Terceira edição do torneio mundial buscou preservar ancestralidade e tradição da capoeira com disputas em Salvador
Na foto, os campeões da terceira edição do torneio Red Bull Paranauê, Bibinha Origem e Gugu Quilombola, celebram a vitória com seus troféus.

Foto: Marcelo Maragni / Red Bull Content Pool

20 de agosto de 2024

A terceira edição do Red Bull Paranauê consagrou no domingo (18) dois veteranos como bicampeões, a baiana Bibinha Origem e o paulista Gugu Quilombola.

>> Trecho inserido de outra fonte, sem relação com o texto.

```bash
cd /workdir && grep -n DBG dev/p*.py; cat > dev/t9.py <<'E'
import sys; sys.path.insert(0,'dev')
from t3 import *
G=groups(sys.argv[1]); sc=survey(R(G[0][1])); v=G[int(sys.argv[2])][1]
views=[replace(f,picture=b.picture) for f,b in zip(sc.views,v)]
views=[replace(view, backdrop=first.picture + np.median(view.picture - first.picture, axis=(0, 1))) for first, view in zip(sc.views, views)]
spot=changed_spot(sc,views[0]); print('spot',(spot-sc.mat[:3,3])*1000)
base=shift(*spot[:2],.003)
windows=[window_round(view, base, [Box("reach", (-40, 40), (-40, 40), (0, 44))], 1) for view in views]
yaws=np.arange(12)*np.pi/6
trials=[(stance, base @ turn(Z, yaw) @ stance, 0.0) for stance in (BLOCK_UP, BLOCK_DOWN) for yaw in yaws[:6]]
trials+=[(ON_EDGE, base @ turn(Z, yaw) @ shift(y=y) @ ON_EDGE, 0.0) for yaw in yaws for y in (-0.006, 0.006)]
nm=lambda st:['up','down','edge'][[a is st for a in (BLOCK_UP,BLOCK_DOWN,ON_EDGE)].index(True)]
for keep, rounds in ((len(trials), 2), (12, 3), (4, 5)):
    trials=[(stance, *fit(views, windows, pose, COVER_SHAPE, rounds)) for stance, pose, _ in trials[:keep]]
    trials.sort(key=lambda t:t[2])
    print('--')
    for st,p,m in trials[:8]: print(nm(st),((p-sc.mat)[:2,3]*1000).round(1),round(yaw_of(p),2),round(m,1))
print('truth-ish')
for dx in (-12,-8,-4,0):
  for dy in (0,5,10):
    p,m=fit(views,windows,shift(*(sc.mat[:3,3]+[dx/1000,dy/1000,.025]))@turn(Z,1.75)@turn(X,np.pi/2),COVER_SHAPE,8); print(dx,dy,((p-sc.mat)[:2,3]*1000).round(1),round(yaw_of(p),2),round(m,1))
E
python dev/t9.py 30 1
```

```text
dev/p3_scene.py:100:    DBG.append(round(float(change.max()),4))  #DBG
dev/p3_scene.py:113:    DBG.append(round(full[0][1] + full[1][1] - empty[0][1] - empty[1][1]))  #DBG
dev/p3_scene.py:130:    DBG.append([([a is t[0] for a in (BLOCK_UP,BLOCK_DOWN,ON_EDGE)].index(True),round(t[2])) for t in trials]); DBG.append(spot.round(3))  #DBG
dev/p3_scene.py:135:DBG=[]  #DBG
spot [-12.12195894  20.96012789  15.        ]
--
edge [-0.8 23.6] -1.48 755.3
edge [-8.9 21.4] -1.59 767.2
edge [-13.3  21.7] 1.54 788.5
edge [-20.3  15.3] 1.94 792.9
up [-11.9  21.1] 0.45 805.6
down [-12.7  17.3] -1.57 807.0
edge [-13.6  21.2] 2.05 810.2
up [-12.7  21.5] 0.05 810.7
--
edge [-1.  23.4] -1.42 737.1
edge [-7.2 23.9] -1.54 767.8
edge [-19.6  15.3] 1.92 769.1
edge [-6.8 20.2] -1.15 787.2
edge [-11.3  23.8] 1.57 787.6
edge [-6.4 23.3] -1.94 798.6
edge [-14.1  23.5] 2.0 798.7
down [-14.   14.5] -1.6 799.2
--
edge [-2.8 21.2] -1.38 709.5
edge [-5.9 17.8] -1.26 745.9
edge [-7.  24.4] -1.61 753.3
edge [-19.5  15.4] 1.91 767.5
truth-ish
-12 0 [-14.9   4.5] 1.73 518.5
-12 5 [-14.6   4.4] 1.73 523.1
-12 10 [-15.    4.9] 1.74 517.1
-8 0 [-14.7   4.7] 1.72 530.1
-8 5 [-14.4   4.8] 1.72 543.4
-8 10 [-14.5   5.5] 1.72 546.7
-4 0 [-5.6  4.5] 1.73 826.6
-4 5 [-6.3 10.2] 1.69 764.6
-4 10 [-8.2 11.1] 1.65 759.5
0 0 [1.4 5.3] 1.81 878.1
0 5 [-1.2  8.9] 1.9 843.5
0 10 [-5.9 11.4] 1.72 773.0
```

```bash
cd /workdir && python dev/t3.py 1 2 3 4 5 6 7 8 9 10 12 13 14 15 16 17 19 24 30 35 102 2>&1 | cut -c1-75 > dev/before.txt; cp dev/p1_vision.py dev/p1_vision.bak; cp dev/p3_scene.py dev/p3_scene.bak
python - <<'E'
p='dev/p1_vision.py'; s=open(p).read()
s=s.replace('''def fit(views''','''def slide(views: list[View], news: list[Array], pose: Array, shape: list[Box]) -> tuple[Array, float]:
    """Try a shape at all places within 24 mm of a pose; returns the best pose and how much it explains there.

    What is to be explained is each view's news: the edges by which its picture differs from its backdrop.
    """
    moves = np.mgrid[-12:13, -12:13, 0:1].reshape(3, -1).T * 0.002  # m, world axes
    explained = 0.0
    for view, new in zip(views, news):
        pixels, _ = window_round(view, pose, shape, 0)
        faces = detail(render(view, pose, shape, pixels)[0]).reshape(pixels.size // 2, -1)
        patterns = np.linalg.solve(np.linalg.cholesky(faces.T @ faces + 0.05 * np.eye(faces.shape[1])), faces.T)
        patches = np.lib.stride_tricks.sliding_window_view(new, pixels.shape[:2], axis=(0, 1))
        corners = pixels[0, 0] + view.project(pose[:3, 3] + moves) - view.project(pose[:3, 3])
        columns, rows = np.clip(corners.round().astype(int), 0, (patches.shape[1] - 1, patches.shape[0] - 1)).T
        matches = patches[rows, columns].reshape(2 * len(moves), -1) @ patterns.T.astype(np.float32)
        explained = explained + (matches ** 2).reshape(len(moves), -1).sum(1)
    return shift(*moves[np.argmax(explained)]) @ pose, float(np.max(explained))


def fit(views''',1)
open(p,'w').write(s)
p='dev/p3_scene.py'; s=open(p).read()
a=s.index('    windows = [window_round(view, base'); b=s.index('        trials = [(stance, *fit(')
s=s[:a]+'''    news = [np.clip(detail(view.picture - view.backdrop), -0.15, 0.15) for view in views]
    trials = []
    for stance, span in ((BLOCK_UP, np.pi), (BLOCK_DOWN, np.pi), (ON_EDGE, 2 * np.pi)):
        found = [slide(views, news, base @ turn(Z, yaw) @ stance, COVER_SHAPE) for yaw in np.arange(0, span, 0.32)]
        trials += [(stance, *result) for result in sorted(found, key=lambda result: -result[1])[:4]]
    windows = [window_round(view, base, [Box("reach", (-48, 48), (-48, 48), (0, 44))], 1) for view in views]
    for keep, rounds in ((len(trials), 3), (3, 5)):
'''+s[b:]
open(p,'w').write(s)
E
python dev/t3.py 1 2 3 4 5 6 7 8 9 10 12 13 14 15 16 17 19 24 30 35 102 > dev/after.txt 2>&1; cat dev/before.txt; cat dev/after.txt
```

Os dois já haviam sido campeões em 2018. Com o intuito de enaltecer os ancestrais da luta, o cenário escolhido para a competição de 2024 foi o Monumento da Cruz Caída, no Pelourinho, em Salvador.

Ao destacar nomes como o Mestre Bimba, Mestre Noronha, Mestre Totonho de Maré, Mestre Aberrê, Mestre Caiçara, Mestre Canjiquinha, Mestre Pastinha, o evento enalteceu o estado da Bahia como o “berço da capoeira” para iniciar a disputa travada em três estilos: Angola, Regional e Contemporânea, sorteados de forma aleatória no início de cada disputa.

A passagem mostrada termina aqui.